ComunicArte: alla Pinacoteca Civica di Ascoli Piceno la “Passeggiata amorosa” di Giuseppe Pellizza da Volpedo

4' di lettura Senigallia 13/07/2020 - “La cultura si fa insieme” è il motto che apre la pagina dei Musei Civici di Ascoli Piceno e ci sembra giusto condividerne il pensiero. Terminata la chiusura imposta dall'emergenza sanitaria, il 30 maggio i nostri musei hanno riaperto al pubblico – precisazione dovuta: la chiusura è stata fisica, ma non culturale, molte sono state le iniziative sui social per far conoscere le collezioni.

La settimana scorsa abbiamo visitato la Pinacoteca Civica di Ascoli Piceno, che ha sede presso il palazzo dell'Arengo, nel cuore della cittadina. La storia della collezione è cronologicamente ampia e frutto di acquisizioni successive; noi ci soffermeremo su uno dei pezzi più noti: “Passeggiata amorosa” di Giuseppe Pellizza da Volpedo; si tratta di un olio su tela di 100 cm di diametro, realizzato nei primissimi anni del Novecento. L'opera è stata acquistata dal medico Antonio Ceci nel 1909 ed è entrata a far parte della collezione civica come lascito testamentario alla sua morte nel 1920.

La tecnica di esecuzione la colloca nel movimento italiano del Divisionismo, al quale Pellizza si avvicina dopo un brevissimo soggiorno a Parigi datato nel 1889 e che sicuramente lo porta a contatto con il cromoluminismo di Seurat, primo movimento che tenta di superare l’approccio sensibile alla pittura impressionista mediante la scienza.

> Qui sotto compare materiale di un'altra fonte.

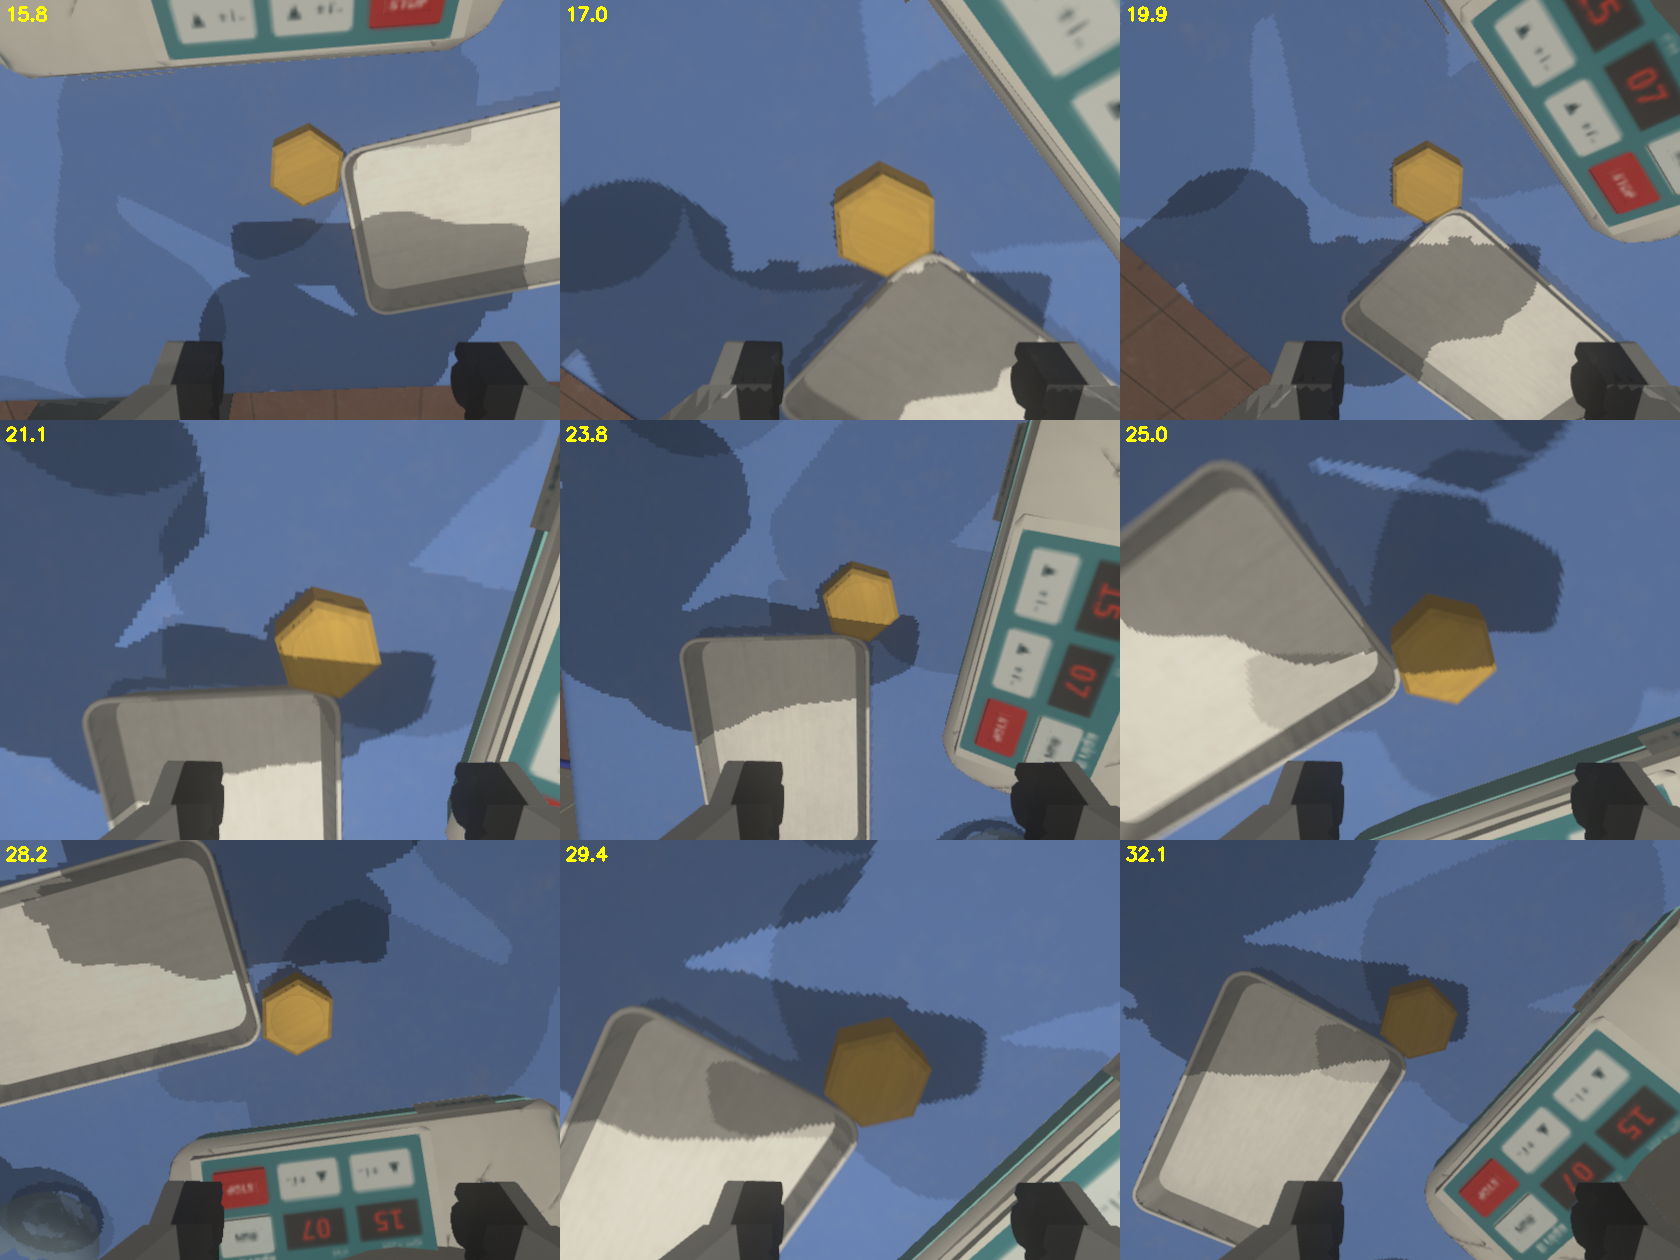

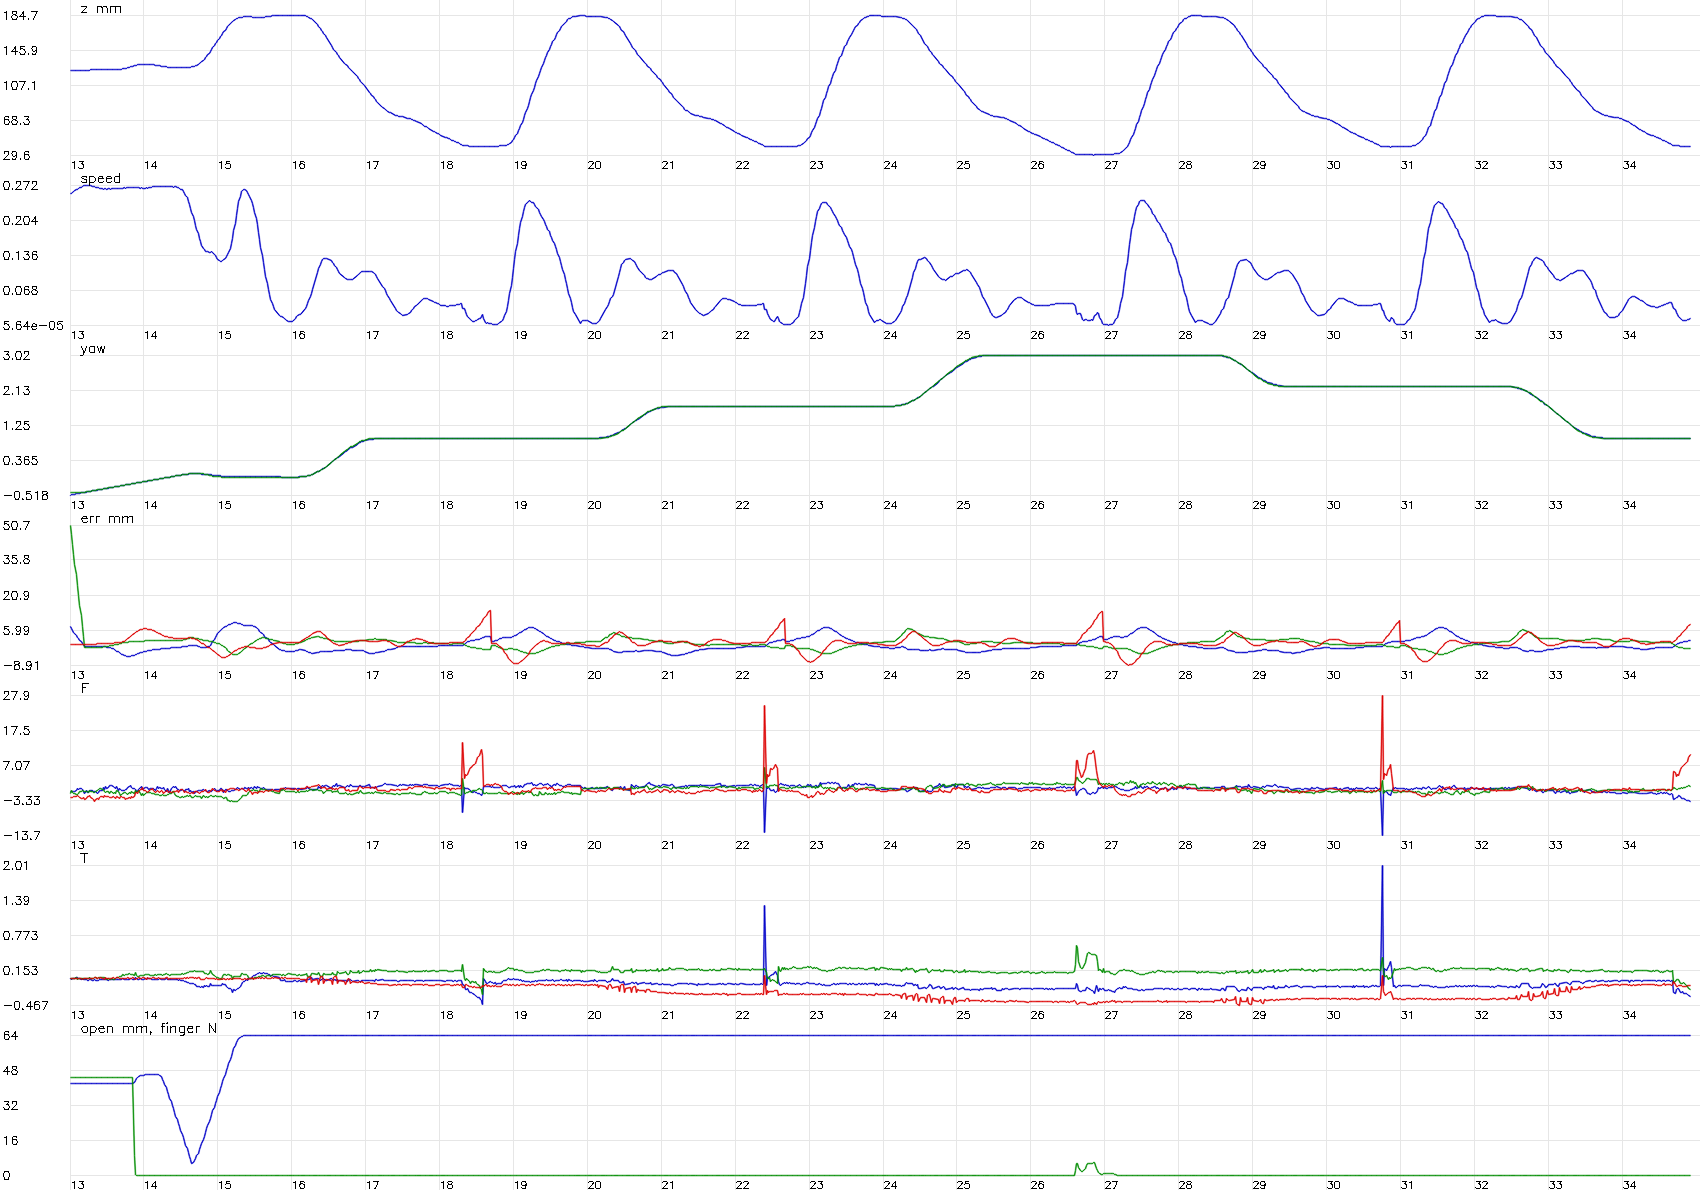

Il Divisionismo fa la sua comparsa al grande pubblico alla Triennale di Milano del 1891, organizzata dall'Accademia di Brera (che Pellizza ha frequentato nel 1883-1884 senza troppo entusiasmo). Molti storici hanno considerato la nascita del Divisionismo come la risposta italiana al cromoluminismo francese, tuttavia, pur essendo entrambi fortemente influenzati dalle nuove scoperte nell'ambito della luce e della scomposizione del colore, il gruppo italiano si distingue nettamente da quello francese per temi affrontati e pennellate.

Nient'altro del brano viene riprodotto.